The poster featured some big names—Matthew Sweet, Michael Stipe, Mike Mills, Ira Kaplan (of Yo La Tengo), Norman Blake (of Teenage Fanclub), Mitch Easter, the still-breathtakingly-handsome Jody Stephens, and Stamey himself—but the heavy lifting was done by a quintet of relative youngsters, all-but-unknown to me, but of whom I’m now a huge fan: Sidney Dixon, who didn’t get a solo but was a rock-solid, beautiful backup singer throughout, Tift Merritt, who made me think of Neko Case without wishing she were there, Matt McMichaels of the Mayflies, who sang lead or backup on well over half the songs, unapologetic popster Brett Harris, and the MC of the evening, Django Haskins of the Old Ceremony (who, the internets tell me, play “lush, literate rock” which doesn’t surprise me at all). These kids, all from in and around Durham, NC, made the night move, and they’re obviously people to watch.

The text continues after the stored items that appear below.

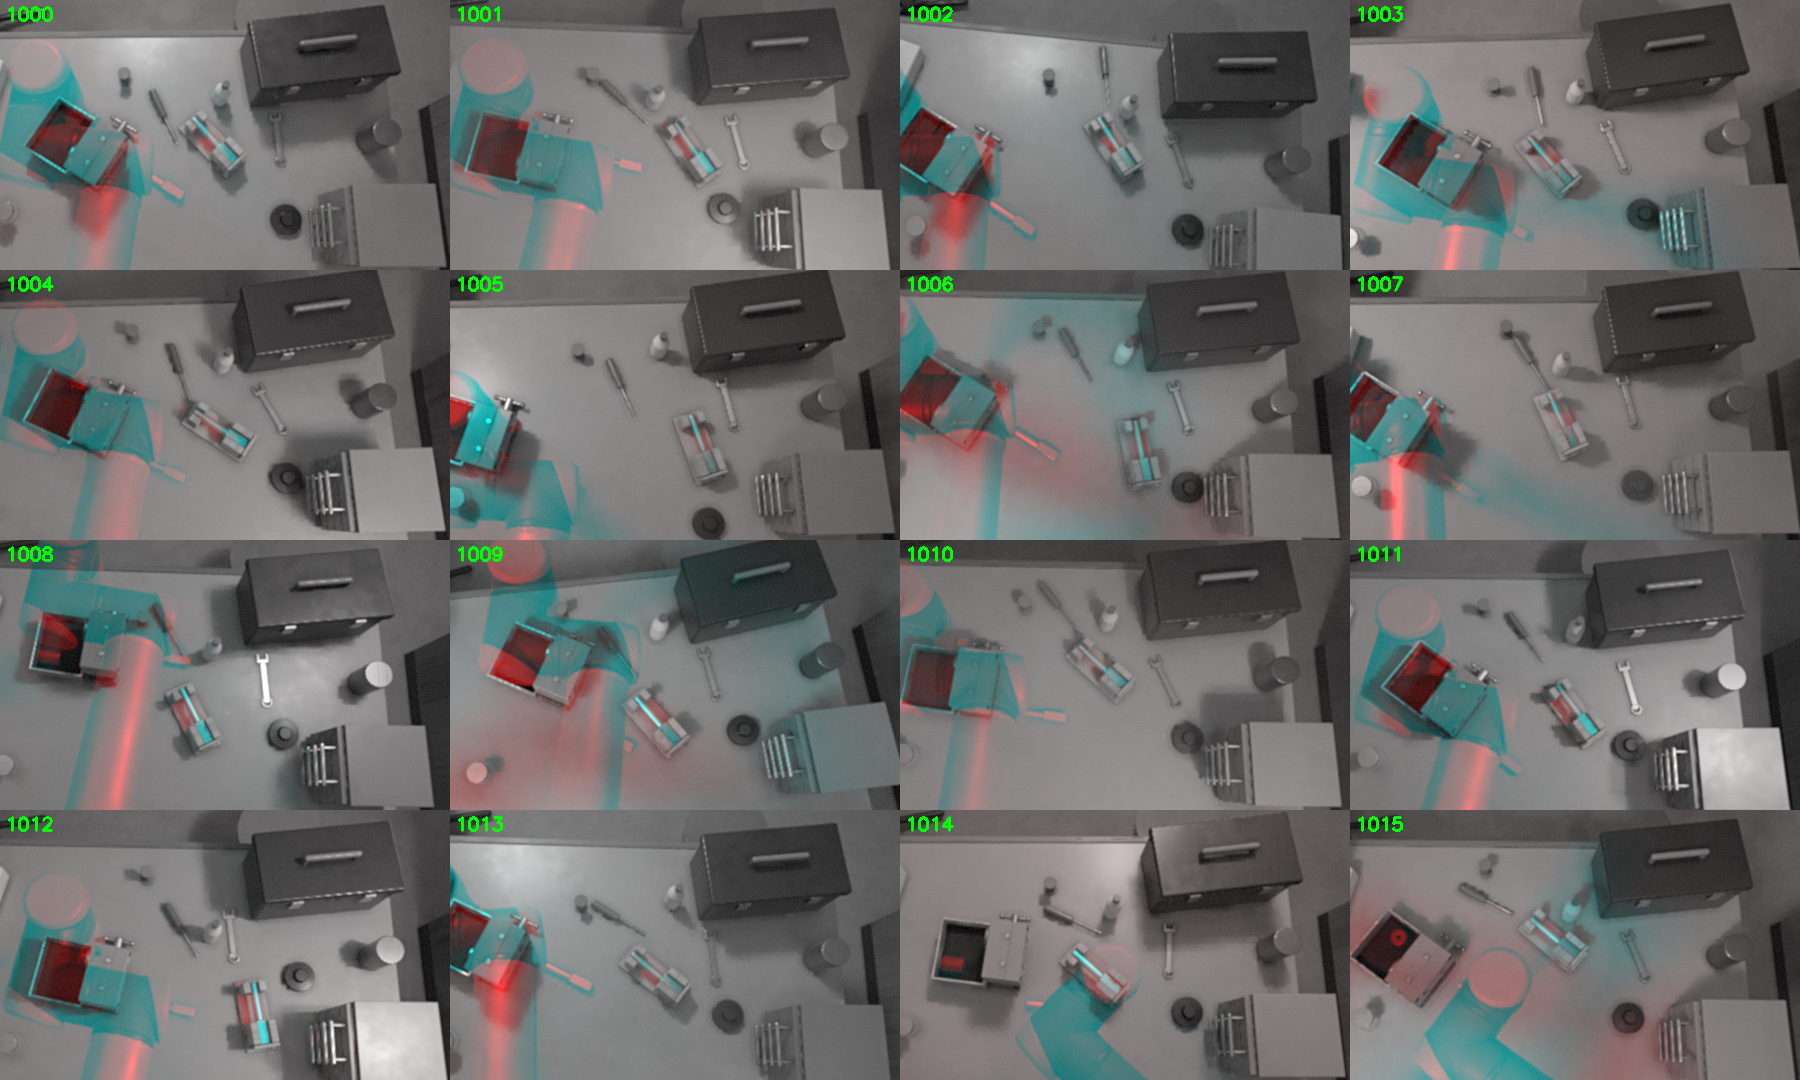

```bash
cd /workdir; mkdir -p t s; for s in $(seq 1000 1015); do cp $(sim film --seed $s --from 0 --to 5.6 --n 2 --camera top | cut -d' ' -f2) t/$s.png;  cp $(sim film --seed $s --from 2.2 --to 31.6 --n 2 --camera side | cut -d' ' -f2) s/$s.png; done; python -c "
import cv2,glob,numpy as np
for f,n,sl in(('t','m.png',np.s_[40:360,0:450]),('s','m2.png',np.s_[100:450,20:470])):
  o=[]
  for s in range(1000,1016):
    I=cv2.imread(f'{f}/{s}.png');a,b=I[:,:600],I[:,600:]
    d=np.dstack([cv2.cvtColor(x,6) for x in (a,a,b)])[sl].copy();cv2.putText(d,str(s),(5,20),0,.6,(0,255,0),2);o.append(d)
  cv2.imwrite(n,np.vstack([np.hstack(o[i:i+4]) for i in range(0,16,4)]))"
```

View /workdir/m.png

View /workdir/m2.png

Okay, set list. With the clear caveat that there were never less than 20 people onstage at any given moment, including the orchestra. But these were the lead singers.
Django Haskins – Nature Boy
Matt McMichaels – Kizza Me
Ira Kaplan – Oh, Dana
Jody Stephens – For You
Norman Blake – Nighttime
Mike Mills – Jesus Christ
Ira Kaplan – Take Care
Matthew Sweet – Big Black Car
Norman Blake – Stroke it Noel
Jody Stephens – Blue Moon
Brett Harris – Femme Fatale
Chris Stamey – Downs
Tift Merritt – Dream Lover
Django Haskins – Holocaust
Tift Merritt/Django Haskins – You Can’t Have Me
Michael Stipe/Brett Harris – Kanga-Roo
Company – Thank You Friends
In some cases, my friends and I agreed, the songs were done with more care and lusher arrangements than Chilton intended: in particular, Stipe’s “Kanga-Roo” was dense and glorious, not the glorious mess of anti-pop that made the record. For well over 90 minutes, I was held in this perfect bubble, and I’m sure I wasn’t the only person looking at Jody Stephens and thinking, “He deserves this. They all deserved this.”

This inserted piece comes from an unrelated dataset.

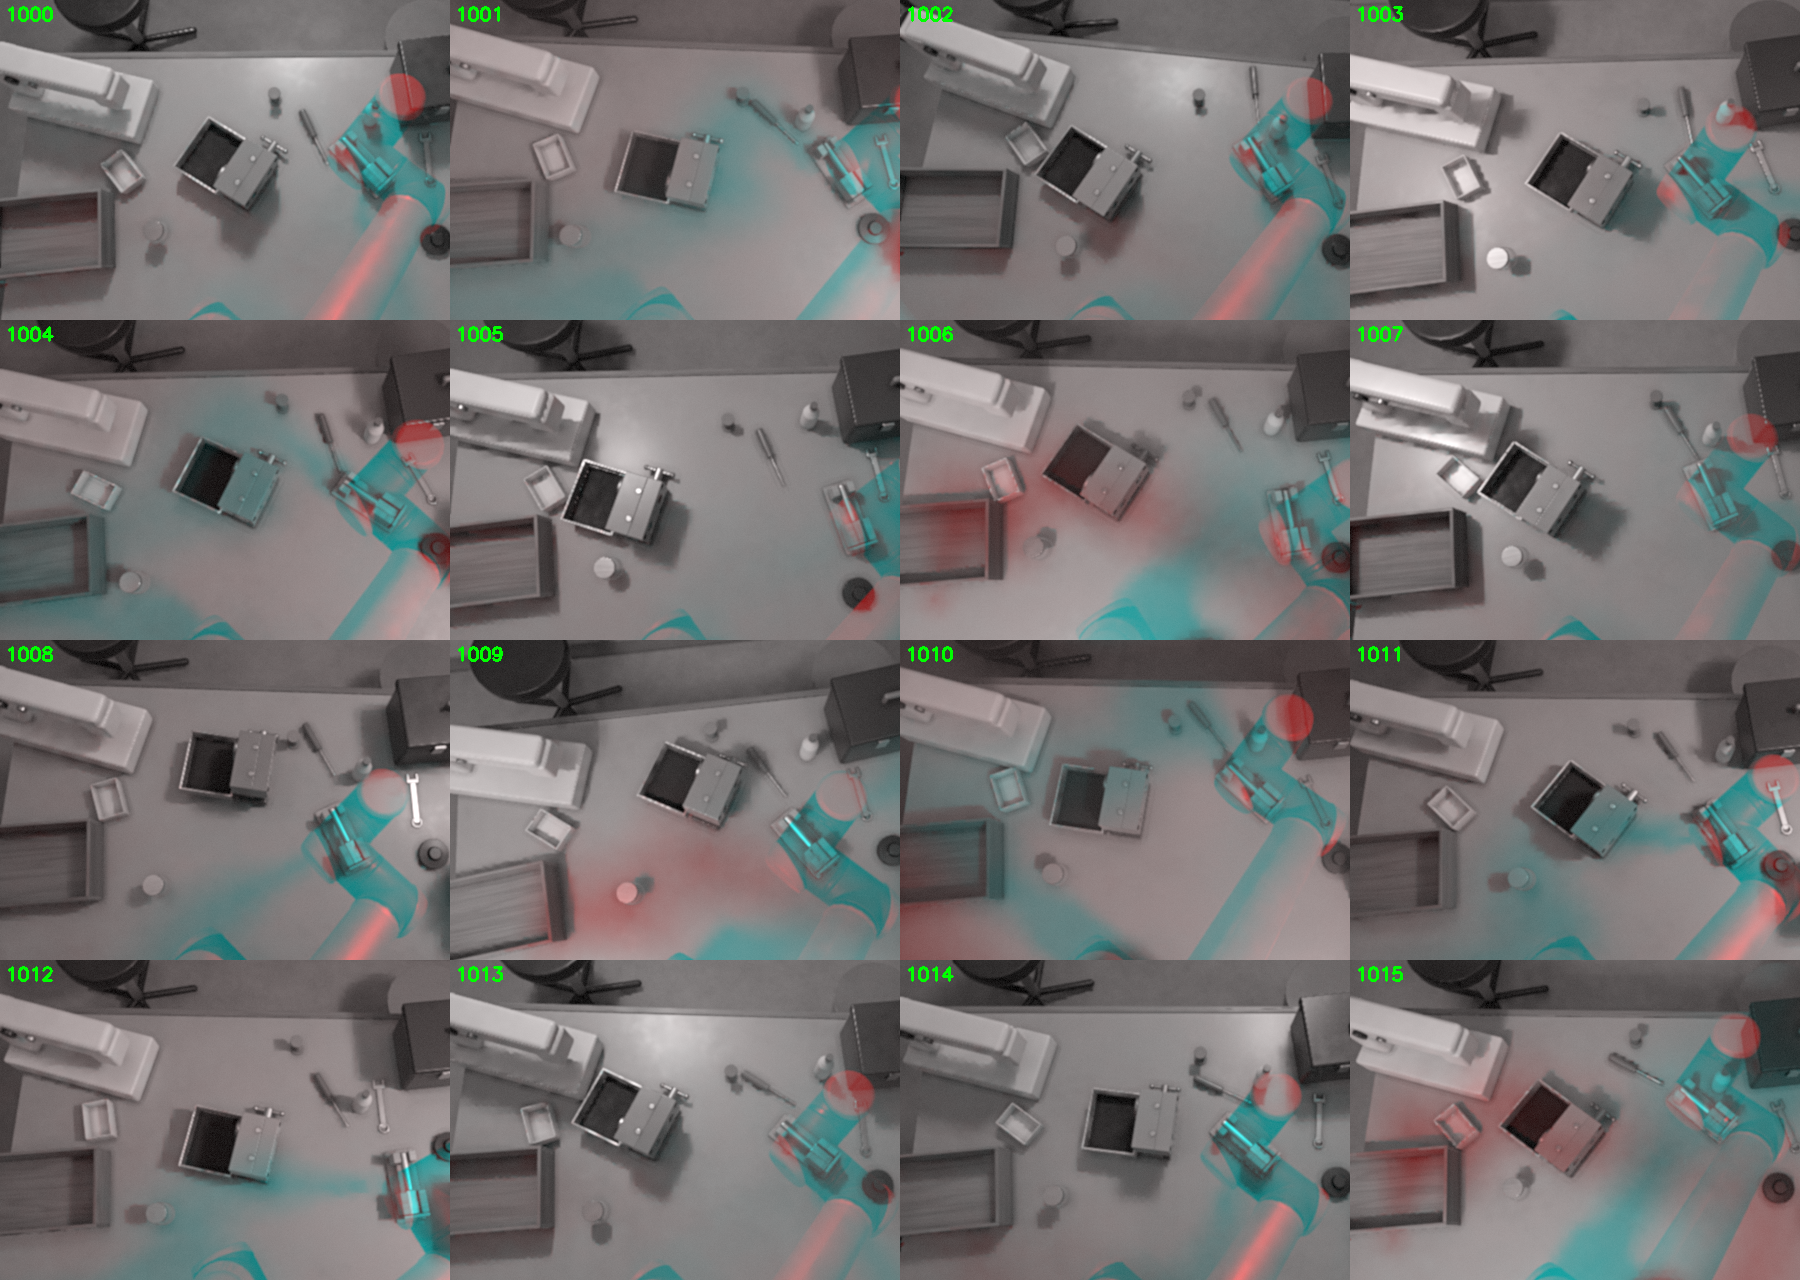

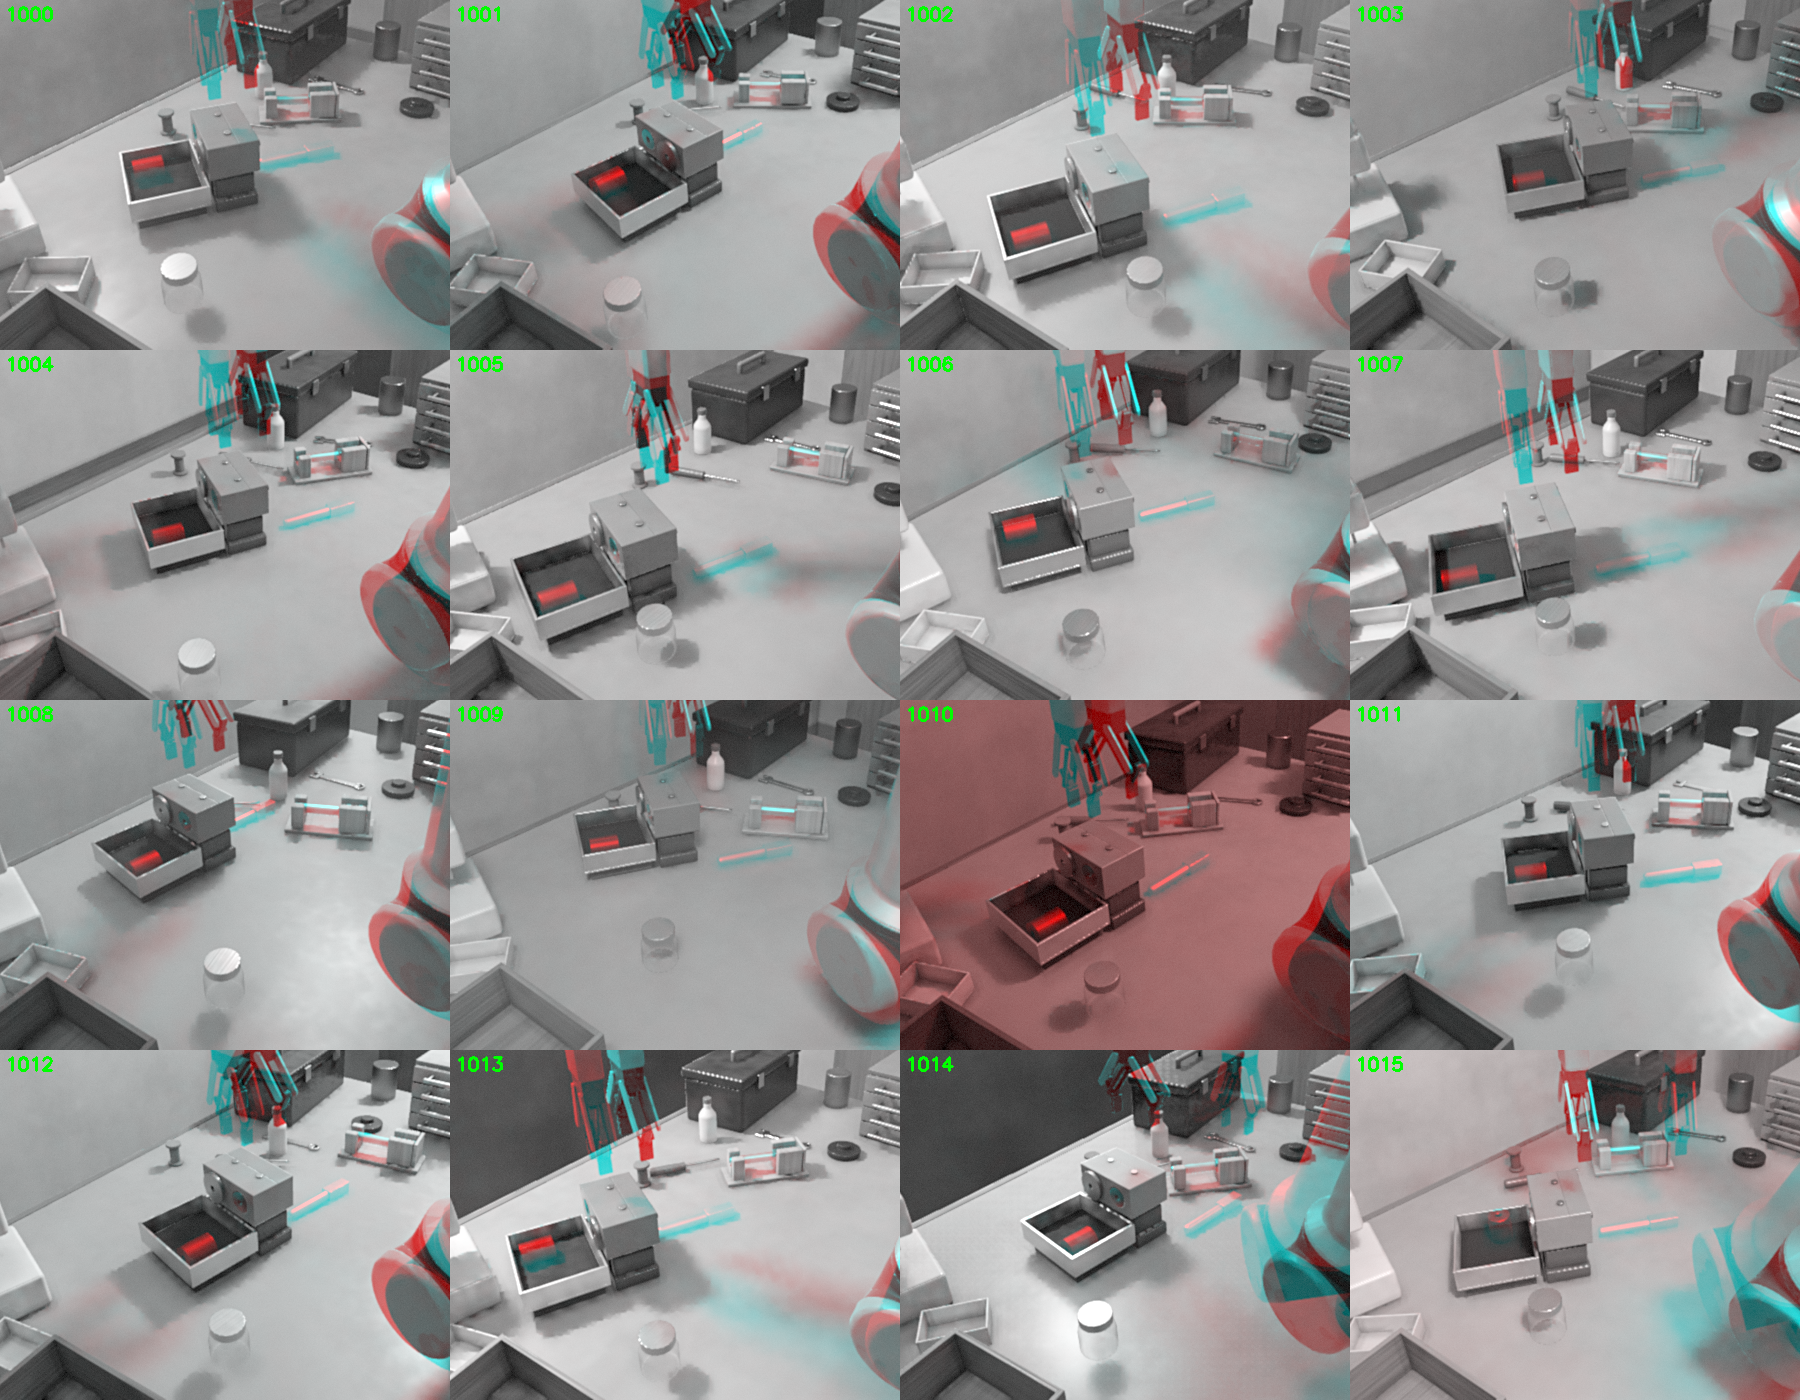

The encore was more direct—and cast a wider net—intended to induct any stragglers firmly into the Church of Chilton. At ten songs, it was more than half again as long as the show, but not a soul got restive that I could see. It included not just songs from the first two Big Star records, but Chilton’s adolescent pop hit “The Letter” and his while-he-was-living tribute, The ‘Mats’ “Alex Chilton,” as well as the two beautiful songs from the pop single produced by his erstwhile bandmate Chris Bell: “You and Your Sister” and “I Am the Cosmos.” The latter of these was peculiarly wedged into the Chilton legend, as Stamey explained that “One day, Alex called me and said there was this song I had to hear,” before launching into Bell’s soaring song. Not complaining, mind you, just pointing out that it was kind of an odd moment rhetorically.

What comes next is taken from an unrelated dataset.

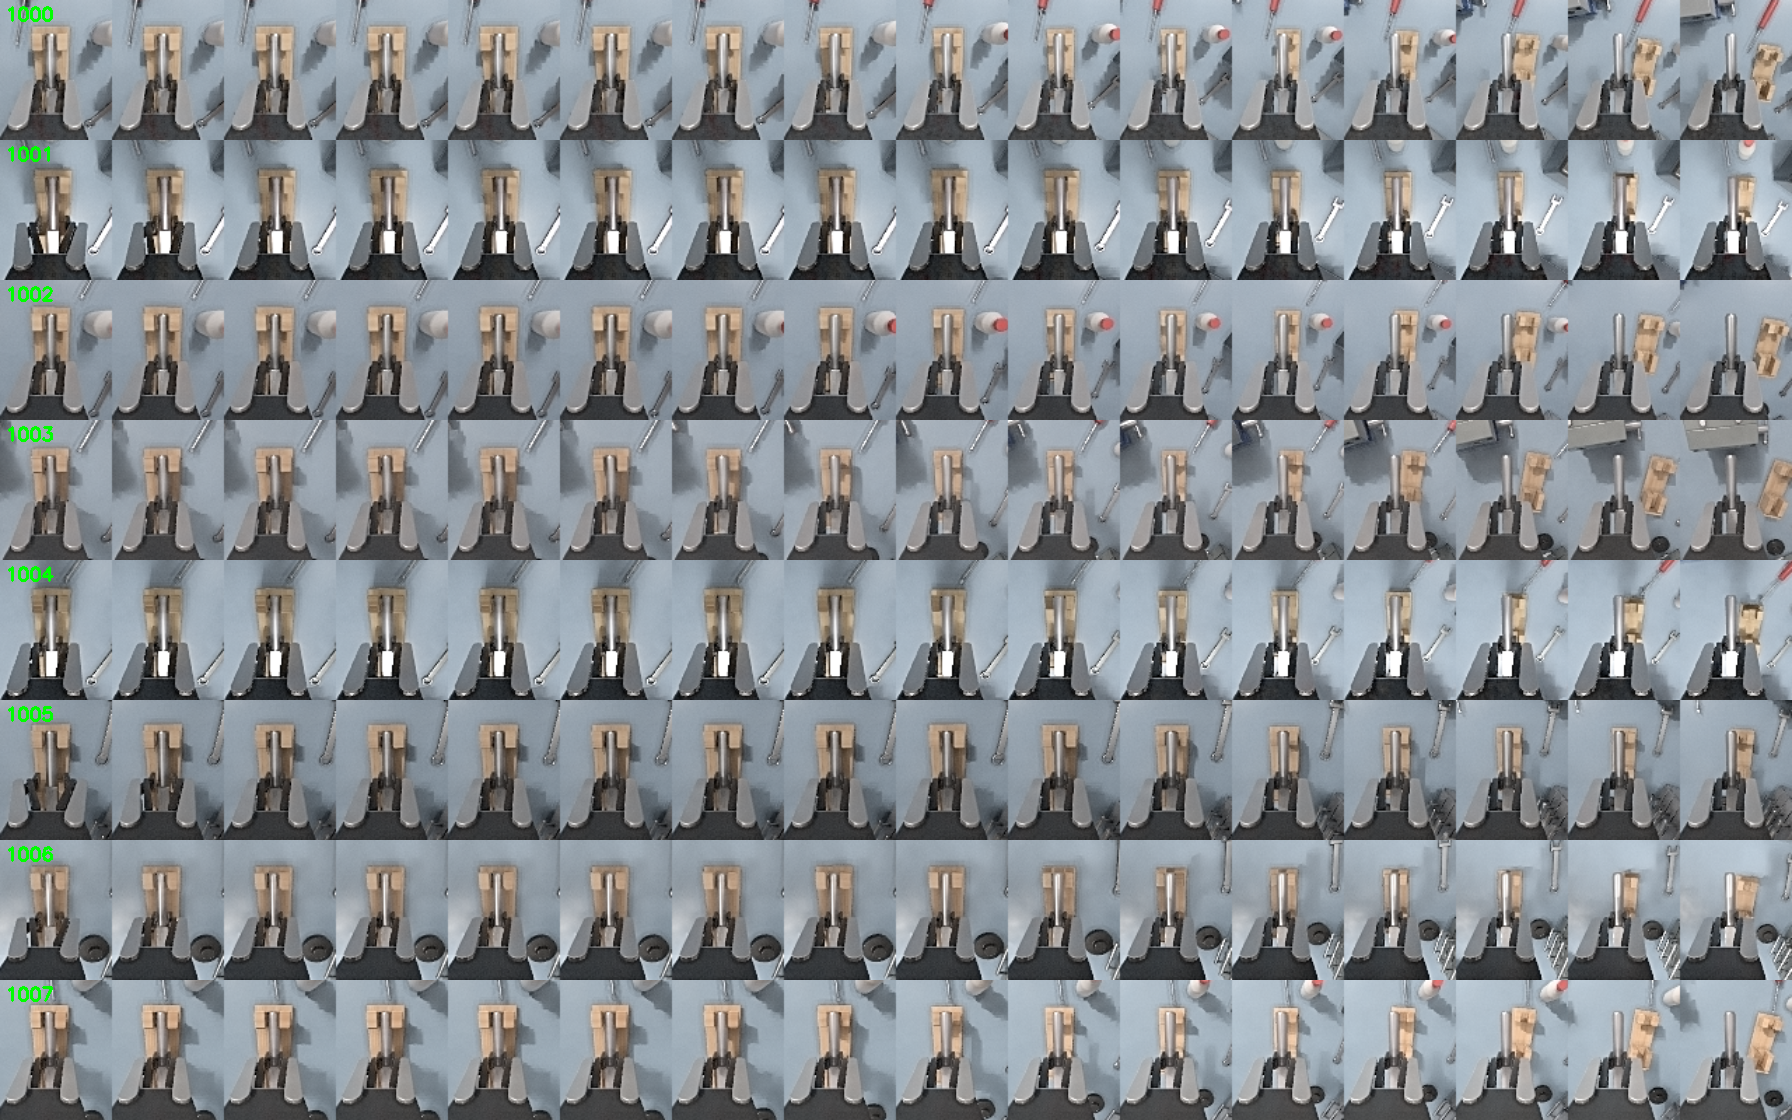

Brett Harris /Matt McMichaels – You and Your Sister
Matthew Sweet/Mike Mills – September Gurls
Norman Blake – I Am the Cosmos
Tift Merritt – Thirteen
Matt McMichaels – Don’t Give Up on Me
Mitch Easter – Till the End of the Day
Norman Blake – I’m in Love with a Girl
Matt McMichaels – Alex Chilton
Gordon Zacharias – When You Smile
Michael Stipe & full company – The Letter
These songs varied more in performance, with “September Gurls” falling surprisingly flat, particularly as compared to the soaring, shiver-inducing “Thirteen.” And I felt kind of bad for the orchestra, who sat around for much of the encore, though their contributions, when called on, were beautifully done and just right.
Stamey should be fiercely proud of this achievement. It was an extraordinary evening, and I was honored to be there. The show is traveling to Memphis and maybe LA, I hear, so be sure to check it out if you get a chance.